Proof. Take $ε>0$. Note that by definition of the supremum we have $s⩽\sup S$ for all $s∈S$.
Suppose, for a contradiction, that $\sup S − ε ⩾ s$ for all $s ∈ S$. Then $\sup S − ε$ is an upper bound for $S$, but $\sup S − ε <\sup S$. Contradiction. So there is $s_ε ∈ S$ with $\sup S − ε < s_ε$.
11 Existence of roots
Now that we have identified the completeness property of $\mathbb R$, we are ready to prove that $\mathbb R$ contains a square root of 2.
Theorem 10. There exists a unique positive real number $α$ such that $α^2 = 2$.
Proof. Existence Let $S =\{s ∈\mathbb R : s > 0, s^2 < 2\}$.
Idea: argue that $S$ has a supremum, and show that $\sup S$ has the required properties.
Note that $S$ is non-empty (eg $1 ∈ S$) and $S$ is bounded above, because if $x > 2$ then $x^2 > 4$ (properties of ordering) so $x\notin S$, so 2 is an upper bound for $S$.
So, by completeness, $S$ has a supremum. Let $α =\sup S$.
Note that certainly $α > 0$ (since $1∈S$ so $α⩾1$).
By trichotomy, we have $α^2 < 2$ or $α^2 = 2$ or $α^2 > 2$.
Idea: show that if $α^2 < 2$ or $α^2 > 2$ then we get a contradiction.
Case 1 Suppose, for a contradiction, that $α^2 < 2$. Then $α^2 = 2 − ε$ for some $ε > 0$.
Idea: consider $α + h$ for a small $h > 0$. Later on, we’ll choose $h$ small enough that $(α+h)^2 < 2$, and that will be a contradiction because $α+h ∈ S$.
and $α + h >\sup S$. Note that $α ⩽ 2$ (we said earlier that 2 is an upper bound for $S$). For $h ∈ (0, 1)$ we have
$(\alpha+h)^{2}=\alpha^{2}+2 \alpha h+h^{2}=2-\varepsilon+2 \alpha h+h^{2}\leqslant 2-\varepsilon+4 h+h⩽ 2 − ε + 5h$
so let $h=\min \left(\frac{\varepsilon}{10}, \frac{1}{2}\right)$ and then $(\alpha+h)^{2}<2$.

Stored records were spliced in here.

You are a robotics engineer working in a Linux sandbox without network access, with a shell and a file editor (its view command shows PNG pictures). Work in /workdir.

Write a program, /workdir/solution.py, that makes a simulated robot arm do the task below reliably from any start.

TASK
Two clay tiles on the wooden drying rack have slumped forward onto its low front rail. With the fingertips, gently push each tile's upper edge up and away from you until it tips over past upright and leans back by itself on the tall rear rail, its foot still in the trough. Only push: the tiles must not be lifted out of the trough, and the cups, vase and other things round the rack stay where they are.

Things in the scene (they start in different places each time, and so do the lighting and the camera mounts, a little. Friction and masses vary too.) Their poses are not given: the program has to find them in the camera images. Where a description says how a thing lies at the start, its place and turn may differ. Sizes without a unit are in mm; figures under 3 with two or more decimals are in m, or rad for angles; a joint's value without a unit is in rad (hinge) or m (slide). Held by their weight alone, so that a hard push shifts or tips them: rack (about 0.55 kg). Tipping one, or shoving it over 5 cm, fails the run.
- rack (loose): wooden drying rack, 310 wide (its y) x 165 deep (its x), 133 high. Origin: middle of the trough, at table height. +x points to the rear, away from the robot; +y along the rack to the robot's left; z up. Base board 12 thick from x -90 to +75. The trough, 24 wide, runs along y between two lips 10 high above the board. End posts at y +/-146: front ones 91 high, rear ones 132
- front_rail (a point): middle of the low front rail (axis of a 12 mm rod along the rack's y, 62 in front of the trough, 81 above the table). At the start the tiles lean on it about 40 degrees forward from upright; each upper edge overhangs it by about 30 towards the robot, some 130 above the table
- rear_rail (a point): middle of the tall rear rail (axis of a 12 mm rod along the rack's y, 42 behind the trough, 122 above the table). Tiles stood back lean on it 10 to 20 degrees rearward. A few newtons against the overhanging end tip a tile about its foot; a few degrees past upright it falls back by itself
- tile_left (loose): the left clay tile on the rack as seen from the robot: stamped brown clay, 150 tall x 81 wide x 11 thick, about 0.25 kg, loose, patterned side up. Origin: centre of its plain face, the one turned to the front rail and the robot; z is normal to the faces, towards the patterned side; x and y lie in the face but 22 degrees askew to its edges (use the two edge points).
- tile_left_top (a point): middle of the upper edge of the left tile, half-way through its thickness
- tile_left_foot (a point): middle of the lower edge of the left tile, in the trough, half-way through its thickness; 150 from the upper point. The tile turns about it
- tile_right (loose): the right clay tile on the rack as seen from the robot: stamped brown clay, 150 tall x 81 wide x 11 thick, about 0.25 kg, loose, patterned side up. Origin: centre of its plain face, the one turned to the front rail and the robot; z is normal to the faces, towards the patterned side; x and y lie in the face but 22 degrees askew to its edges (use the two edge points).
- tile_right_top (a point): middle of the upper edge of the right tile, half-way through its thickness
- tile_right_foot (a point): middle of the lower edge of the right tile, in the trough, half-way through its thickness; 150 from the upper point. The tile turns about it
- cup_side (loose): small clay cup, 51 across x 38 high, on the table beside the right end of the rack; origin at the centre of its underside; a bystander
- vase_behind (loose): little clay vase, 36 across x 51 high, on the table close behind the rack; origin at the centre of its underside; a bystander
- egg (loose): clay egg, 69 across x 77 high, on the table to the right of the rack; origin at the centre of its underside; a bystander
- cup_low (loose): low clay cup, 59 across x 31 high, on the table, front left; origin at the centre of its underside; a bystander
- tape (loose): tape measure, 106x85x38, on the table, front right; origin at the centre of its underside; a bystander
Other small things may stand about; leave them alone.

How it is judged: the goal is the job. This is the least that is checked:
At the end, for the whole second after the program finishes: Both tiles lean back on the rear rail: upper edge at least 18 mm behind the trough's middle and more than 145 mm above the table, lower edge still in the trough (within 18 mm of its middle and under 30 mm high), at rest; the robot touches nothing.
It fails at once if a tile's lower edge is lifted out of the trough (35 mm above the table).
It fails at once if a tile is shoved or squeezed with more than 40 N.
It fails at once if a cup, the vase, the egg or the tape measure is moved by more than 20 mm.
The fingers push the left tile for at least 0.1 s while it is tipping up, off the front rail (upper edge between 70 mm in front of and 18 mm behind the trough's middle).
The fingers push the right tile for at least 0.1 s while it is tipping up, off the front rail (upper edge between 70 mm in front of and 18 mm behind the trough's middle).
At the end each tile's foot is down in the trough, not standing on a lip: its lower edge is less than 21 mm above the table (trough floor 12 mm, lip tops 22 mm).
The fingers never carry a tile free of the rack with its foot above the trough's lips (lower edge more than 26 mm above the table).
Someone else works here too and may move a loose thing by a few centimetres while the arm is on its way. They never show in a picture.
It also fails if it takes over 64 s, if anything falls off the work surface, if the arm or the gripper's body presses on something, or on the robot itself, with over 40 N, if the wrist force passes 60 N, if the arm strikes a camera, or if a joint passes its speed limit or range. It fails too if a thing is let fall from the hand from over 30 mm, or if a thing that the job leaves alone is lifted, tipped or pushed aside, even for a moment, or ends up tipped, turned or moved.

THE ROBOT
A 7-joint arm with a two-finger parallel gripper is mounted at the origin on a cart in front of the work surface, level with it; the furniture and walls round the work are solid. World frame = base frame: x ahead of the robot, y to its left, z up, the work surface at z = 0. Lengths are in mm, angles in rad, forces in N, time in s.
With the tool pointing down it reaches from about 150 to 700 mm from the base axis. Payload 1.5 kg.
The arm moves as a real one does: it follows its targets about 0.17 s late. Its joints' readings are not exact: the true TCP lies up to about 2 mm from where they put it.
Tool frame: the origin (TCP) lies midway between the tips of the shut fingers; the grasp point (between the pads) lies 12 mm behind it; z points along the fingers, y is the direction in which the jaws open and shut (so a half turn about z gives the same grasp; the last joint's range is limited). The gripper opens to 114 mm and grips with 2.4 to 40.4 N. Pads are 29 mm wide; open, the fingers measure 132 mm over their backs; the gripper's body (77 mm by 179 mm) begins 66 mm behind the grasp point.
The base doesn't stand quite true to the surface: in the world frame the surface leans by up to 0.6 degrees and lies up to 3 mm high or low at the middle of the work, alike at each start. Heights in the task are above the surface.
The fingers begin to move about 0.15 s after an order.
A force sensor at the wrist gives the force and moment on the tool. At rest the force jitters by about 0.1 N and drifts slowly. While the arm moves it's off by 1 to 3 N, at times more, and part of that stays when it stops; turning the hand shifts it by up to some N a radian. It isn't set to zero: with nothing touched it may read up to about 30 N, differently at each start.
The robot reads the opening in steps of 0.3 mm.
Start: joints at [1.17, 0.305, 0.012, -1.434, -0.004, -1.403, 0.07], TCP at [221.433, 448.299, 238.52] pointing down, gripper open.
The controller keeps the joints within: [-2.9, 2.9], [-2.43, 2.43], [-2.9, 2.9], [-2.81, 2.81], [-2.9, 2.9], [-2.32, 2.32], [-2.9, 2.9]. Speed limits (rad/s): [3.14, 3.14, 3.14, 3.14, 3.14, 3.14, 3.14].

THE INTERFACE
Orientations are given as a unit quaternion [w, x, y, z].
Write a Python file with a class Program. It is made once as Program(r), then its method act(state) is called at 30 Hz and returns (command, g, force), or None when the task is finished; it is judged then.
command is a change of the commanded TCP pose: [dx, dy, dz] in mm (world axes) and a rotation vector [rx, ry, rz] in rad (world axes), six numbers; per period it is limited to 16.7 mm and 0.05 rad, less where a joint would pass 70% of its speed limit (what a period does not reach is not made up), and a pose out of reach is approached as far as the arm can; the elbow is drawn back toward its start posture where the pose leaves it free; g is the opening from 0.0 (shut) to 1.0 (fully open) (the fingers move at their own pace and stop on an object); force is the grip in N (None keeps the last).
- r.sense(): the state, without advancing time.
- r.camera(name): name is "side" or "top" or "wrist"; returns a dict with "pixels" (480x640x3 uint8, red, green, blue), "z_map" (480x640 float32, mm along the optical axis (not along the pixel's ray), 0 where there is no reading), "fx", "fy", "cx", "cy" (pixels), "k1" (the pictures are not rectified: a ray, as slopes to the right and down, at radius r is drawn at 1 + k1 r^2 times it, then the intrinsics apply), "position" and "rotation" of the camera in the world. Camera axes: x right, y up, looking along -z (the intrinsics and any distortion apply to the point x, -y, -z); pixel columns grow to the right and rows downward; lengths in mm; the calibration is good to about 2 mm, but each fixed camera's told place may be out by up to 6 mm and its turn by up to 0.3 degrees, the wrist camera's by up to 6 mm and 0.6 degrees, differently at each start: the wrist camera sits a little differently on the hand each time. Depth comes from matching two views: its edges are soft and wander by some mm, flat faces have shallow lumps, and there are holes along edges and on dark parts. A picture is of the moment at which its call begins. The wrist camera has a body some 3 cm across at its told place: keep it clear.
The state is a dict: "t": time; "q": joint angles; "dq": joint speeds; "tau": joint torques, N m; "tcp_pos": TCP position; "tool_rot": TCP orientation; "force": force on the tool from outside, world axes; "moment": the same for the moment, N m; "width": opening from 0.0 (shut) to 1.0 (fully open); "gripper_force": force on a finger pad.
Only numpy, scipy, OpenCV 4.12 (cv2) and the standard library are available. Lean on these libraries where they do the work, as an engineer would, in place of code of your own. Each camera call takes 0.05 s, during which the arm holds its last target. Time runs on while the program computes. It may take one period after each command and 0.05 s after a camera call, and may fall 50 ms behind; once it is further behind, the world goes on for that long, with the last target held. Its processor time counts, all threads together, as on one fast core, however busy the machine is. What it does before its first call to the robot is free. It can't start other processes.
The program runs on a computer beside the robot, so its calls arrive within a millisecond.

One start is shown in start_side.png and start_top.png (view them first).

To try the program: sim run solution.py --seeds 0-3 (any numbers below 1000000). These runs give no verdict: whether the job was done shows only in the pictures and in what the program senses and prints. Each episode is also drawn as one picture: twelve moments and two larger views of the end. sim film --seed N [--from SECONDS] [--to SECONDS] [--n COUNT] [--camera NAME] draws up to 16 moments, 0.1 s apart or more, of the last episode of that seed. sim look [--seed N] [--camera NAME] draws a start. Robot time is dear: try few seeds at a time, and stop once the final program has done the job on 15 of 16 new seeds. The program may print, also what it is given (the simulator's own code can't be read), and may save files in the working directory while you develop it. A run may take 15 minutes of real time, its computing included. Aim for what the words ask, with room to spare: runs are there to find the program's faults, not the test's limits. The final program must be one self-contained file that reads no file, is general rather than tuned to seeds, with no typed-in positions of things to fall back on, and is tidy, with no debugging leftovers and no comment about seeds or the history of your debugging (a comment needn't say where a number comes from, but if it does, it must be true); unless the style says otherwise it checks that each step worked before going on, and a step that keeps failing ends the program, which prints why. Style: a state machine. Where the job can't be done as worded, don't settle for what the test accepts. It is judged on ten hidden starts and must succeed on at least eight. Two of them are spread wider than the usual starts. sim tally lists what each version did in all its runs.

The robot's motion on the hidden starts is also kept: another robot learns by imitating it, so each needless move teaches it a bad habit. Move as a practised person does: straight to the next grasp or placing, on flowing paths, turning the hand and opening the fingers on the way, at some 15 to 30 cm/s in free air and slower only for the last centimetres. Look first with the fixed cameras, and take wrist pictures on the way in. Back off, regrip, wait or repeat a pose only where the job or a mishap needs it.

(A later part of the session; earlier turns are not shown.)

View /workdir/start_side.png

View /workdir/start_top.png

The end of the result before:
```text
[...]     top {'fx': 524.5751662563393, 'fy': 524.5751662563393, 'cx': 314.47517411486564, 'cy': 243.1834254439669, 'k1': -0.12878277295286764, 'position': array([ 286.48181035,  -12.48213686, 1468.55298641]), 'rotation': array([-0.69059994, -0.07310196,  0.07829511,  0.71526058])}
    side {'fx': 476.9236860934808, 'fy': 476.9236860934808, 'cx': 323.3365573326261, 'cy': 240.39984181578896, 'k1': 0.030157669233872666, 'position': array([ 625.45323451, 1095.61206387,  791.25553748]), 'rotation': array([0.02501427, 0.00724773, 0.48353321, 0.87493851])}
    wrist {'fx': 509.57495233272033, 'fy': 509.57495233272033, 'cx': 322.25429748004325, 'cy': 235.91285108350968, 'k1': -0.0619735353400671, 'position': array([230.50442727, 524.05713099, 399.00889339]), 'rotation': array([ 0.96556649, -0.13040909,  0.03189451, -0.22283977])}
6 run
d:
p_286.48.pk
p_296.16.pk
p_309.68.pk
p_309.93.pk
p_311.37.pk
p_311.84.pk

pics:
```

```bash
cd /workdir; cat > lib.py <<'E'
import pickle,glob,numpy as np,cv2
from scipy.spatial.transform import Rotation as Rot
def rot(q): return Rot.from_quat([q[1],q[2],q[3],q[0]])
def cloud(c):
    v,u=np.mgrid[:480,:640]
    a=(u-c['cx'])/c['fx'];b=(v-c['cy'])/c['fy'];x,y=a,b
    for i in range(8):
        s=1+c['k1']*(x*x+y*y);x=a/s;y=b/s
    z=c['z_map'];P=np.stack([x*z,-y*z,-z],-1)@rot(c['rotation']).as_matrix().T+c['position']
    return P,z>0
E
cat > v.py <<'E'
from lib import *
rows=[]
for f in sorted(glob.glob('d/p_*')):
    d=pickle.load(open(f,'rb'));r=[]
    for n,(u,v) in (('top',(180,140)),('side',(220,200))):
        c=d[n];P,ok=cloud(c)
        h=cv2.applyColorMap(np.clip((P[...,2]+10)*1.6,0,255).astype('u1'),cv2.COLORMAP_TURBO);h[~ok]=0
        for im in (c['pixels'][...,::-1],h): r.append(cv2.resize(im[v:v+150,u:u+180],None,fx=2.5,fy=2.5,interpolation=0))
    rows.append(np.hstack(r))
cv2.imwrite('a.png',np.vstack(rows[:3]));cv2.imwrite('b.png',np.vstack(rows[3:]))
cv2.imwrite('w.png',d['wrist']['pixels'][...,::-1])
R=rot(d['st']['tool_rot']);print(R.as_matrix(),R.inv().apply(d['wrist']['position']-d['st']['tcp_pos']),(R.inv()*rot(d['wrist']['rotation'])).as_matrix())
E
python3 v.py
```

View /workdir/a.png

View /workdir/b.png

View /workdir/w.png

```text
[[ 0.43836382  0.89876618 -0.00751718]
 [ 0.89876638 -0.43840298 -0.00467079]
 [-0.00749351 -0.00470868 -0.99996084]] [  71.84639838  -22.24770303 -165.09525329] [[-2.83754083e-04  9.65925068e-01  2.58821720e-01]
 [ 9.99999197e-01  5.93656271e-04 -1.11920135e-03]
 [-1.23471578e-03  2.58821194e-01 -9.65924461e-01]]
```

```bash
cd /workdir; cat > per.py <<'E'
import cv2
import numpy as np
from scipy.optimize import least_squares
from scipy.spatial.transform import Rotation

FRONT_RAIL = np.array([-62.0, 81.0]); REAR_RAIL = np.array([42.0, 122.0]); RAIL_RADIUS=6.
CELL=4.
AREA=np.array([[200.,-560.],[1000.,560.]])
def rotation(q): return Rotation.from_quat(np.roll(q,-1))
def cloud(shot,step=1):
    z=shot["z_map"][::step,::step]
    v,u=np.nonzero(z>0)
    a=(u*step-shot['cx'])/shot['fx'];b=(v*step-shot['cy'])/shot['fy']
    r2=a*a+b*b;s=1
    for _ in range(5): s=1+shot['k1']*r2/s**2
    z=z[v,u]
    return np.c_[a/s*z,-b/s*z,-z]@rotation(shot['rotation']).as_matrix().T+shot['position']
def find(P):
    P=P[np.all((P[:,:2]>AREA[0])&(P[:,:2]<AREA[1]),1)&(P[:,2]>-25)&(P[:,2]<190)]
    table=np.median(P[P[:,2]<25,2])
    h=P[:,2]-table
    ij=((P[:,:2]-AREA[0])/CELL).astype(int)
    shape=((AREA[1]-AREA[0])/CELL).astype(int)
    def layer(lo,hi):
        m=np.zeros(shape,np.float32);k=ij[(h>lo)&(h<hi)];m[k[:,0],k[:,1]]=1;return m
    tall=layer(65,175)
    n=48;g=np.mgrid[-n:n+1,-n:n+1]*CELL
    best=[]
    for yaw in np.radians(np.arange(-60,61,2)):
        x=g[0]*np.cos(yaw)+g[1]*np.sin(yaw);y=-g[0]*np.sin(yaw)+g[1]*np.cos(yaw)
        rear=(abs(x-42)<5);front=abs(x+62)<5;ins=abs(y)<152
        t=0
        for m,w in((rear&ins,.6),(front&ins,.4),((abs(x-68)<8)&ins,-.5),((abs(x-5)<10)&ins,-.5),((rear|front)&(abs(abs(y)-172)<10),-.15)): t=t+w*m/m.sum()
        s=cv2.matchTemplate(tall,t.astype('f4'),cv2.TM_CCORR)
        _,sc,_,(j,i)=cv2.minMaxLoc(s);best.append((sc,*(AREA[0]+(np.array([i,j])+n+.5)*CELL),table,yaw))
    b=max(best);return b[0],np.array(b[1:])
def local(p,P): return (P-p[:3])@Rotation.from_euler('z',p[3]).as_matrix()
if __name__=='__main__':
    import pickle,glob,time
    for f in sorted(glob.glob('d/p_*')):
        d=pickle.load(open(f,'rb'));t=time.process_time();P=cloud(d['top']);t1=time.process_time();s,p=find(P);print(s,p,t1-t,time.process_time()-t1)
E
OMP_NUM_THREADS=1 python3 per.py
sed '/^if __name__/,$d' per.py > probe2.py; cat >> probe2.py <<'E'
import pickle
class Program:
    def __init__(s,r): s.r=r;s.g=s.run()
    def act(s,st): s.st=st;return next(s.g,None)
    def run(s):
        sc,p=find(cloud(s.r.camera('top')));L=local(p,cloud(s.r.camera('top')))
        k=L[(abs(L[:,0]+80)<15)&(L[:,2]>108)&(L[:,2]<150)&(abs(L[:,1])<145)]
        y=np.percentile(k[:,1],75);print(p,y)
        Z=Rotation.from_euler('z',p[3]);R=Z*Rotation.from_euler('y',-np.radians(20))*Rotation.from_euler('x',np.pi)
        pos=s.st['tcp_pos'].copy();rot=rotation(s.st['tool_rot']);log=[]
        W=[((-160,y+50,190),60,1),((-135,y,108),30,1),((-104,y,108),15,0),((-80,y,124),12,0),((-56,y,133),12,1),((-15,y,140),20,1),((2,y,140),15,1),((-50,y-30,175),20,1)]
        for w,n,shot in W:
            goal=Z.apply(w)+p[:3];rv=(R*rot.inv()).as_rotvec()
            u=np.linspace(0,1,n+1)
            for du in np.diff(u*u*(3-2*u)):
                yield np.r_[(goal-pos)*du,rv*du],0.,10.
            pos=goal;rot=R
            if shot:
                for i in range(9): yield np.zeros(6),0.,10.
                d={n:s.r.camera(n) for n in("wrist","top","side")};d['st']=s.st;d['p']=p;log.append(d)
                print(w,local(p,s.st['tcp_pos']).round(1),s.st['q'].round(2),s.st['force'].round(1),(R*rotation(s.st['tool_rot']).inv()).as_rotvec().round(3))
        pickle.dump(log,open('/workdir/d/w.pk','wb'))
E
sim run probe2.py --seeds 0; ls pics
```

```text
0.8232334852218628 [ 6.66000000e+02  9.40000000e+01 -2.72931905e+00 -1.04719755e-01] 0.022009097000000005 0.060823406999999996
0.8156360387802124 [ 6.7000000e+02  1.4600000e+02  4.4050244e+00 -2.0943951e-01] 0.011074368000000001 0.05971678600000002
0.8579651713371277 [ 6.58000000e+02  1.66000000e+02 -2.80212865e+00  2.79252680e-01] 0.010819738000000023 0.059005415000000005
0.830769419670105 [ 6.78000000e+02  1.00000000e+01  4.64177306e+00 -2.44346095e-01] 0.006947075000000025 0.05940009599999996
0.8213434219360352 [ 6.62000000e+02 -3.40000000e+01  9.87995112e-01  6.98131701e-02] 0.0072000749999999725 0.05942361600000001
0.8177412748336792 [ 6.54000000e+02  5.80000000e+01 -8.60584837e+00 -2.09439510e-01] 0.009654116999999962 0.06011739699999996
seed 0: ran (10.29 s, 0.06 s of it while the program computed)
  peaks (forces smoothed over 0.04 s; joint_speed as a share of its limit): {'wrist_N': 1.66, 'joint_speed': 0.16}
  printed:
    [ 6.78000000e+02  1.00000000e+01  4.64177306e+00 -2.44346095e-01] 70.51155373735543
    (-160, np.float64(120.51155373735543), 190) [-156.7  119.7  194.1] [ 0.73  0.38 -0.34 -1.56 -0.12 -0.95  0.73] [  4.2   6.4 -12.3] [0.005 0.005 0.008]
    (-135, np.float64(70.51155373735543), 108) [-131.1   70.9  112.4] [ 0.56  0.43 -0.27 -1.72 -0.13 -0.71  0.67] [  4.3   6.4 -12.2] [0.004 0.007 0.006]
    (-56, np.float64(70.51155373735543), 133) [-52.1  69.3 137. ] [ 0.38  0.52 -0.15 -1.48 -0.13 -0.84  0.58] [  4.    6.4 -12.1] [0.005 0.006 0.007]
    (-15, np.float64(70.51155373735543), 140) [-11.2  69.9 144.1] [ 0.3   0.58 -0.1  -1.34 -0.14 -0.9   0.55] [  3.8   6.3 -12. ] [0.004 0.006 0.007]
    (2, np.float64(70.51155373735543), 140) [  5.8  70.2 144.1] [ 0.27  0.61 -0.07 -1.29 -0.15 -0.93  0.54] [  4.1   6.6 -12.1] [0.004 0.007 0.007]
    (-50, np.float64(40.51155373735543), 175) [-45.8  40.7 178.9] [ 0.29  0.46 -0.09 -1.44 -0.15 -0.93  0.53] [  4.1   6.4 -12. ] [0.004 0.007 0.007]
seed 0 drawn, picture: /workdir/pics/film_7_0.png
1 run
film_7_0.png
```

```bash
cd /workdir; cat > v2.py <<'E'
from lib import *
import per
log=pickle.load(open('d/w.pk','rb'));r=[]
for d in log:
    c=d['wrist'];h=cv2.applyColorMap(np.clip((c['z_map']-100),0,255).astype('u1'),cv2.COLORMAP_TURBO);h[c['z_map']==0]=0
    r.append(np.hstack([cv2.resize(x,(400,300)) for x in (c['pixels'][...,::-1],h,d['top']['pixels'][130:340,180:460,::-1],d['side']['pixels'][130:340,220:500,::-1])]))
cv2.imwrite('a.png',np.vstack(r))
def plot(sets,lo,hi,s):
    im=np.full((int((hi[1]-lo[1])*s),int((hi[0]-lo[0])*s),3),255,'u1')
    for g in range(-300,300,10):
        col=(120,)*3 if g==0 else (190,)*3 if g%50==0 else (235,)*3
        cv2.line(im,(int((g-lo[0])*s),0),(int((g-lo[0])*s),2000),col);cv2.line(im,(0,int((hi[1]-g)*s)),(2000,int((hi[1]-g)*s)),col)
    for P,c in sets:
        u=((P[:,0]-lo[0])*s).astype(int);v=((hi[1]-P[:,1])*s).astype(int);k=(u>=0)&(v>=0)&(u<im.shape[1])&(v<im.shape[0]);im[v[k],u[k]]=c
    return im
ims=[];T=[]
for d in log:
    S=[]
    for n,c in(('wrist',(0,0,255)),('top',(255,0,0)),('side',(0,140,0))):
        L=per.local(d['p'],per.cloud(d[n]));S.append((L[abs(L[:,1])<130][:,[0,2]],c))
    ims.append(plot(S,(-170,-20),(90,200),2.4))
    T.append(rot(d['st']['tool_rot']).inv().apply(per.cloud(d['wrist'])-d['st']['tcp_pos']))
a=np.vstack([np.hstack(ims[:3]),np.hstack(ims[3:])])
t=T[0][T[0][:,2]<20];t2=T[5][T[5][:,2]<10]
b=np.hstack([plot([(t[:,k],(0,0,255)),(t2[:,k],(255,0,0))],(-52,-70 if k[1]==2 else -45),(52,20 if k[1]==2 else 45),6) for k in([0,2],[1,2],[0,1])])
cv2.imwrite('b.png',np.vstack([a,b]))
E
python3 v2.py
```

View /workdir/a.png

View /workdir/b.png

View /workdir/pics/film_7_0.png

Now $α + h ∈ S$ and $α + h >\sup S$. This is a contradiction. So it is not the case that $α^2 < 2$.
Case 2 Suppose, for a contradiction, that $α^2 > 2$. Then $α^2 = 2 + ε$ for some $ε > 0$.
Idea: consider $α − h$ for a small $h > 0$. Later on, we’ll choose $h$ small enough that $(α − h)^2 > 2$, and that will lead to a contradiction because $α − h <\sup S$.
For $h ∈ (0, 1)$ we have $(\alpha-h)^{2}=\alpha^{2}-2 \alpha h+h^{2}=2+\varepsilon-2 \alpha h+h^{2}⩾ 2 + ε − 4h$
so choose $h=\min \left(\frac{\varepsilon}{8}, \frac{1}{2}, \frac{\alpha}{2}\right)$ and then $(\alpha-h)^{2}>2$ (and also $α − h > 0$)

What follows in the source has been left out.